Les recherches sur les processus d’adoption et d’appropriation des TIC, sur les facteurs d’usage ou de non-usage ont montré que l’enjeu ne se situe pas seulement du côté de l’instrumentation de domaines disciplinaires, mais dans le fait que l’enseignant qui conduit sa classe de manière transversale et polyvalente, fait non seulement face à une extrême diversité des potentialités d’utilisations pédagogiques, mais aussi à une multiplication de contraintes, le plus souvent reliées aux environnements de son activité (institutionnelles, techniques, sociales et individuelles). Comment se construit la légitimité de pratiques instrumentées non prescrites ? Qu’en est-il de la construction de schèmes professionnels directement reliés aux technologies, quelle relation d’usage les enseignants entretiennent-ils avec les nouveaux environnements numériques qui leur sont donnés à exploiter ? Sur quels éléments d’une culture informatique et plus généralement « numérique » s’appuient les compétences des professionnels et la construction des pratiques instrumentées ? Comment repenser l’acte d’enseigner, compte tenu des médiations nouvelles que les technologies apportent ? Vers quelle gestion de l’activité de l’élève les enseignants doivent-ils tendre par ces moyens, tant à l’école qu’en dehors ? Que dire de l’évaluation de l’activité de l’élève lorsqu’elle est instrumentée et à quelle aune se situe celle des instruments qui leur sont fournis (applications, programmes, outils techniques), parfois reliés à des services en ligne associés ?

Afin d’apporter des éléments de réponse à ces différents questionnements, il nous parait nécessaire de proposer une reformulation des cadres et des objectifs quant à l’utilisation des technologies informatisées, de leurs ressources et contenus associés, tenant compte des enjeux liés au développement d’une culture technique et informatique, à la maîtrise instrumentale des environnements informatisés, et à leurs applications dans les différents domaines d’enseignement de l’école.

La réflexion croisée sur les contraintes, les postures, les démarches, et les instruments à mettre en œuvre constitue un préalable pour soutenir une telle perspective, c’est l’un des enjeu de ce colloque. UN autre est de faire un état des recherches en cours et achevées sur les utilisations pédagogiques et situées des technologies, traduisant l’existence de pistes pour la formation des enseignants.
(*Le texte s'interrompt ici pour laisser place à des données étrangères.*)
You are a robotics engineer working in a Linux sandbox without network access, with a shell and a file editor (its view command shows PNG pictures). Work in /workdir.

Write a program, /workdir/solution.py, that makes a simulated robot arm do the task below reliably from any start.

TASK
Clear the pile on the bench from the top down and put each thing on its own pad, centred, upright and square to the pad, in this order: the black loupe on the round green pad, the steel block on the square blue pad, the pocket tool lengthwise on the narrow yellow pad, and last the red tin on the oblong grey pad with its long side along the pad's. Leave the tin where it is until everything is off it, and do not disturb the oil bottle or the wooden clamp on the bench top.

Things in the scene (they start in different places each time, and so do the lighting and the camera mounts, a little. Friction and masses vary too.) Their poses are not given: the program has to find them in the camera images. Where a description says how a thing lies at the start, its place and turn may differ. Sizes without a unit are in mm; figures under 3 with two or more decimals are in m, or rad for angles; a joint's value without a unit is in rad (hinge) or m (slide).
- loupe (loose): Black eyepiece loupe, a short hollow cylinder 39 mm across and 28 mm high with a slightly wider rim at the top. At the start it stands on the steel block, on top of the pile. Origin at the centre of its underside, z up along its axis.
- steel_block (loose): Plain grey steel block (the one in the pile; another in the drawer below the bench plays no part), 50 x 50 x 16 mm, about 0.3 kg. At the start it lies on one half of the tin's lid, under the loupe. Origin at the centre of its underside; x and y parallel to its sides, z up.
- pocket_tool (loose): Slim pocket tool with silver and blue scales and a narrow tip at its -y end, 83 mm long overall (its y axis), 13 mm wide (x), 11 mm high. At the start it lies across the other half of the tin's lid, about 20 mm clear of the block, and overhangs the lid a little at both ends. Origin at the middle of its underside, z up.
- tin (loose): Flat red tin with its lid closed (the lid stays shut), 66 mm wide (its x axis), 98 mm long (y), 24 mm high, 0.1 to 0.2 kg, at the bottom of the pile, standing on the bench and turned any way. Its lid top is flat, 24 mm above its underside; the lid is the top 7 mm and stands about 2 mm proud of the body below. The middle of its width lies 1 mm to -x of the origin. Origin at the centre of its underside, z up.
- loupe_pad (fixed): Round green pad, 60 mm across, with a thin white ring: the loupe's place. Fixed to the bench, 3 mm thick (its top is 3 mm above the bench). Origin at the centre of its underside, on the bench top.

Le colloque éTIC/ATAMé 2 sera donc organisé autour de séances plénières, d’un symposium consacré aux technologies mobiles et tactiles, d’ateliers et de tables rondes pour questionner :

  • Les approches instrumentales dans la pratique des enseignants (instruments numériques mobiles, nomades ou fixes) : Considérations pédagogiques et ergonomiques, centrées sur les outils et interfaces, mais aussi sur l’activité des enseignants et des apprenants;.
  • L’usage et la production de ressources numériques pédagogiques : les aspects politiques, économiques (servicialisation, obsolescence) reliés aux nouveaux modèles de conception et de diffusion des ressources numériques, notamment lorsqu’ils sont portés par les outils nomades
  • Les enjeux liés aux dispositifs et aux pratiques d’accompagnement des enseignants intégrant 
les TICE dans leur classe ;
  • Les approches comparatives liées aux usages des TICE à l’école primaire dans les espaces francophones.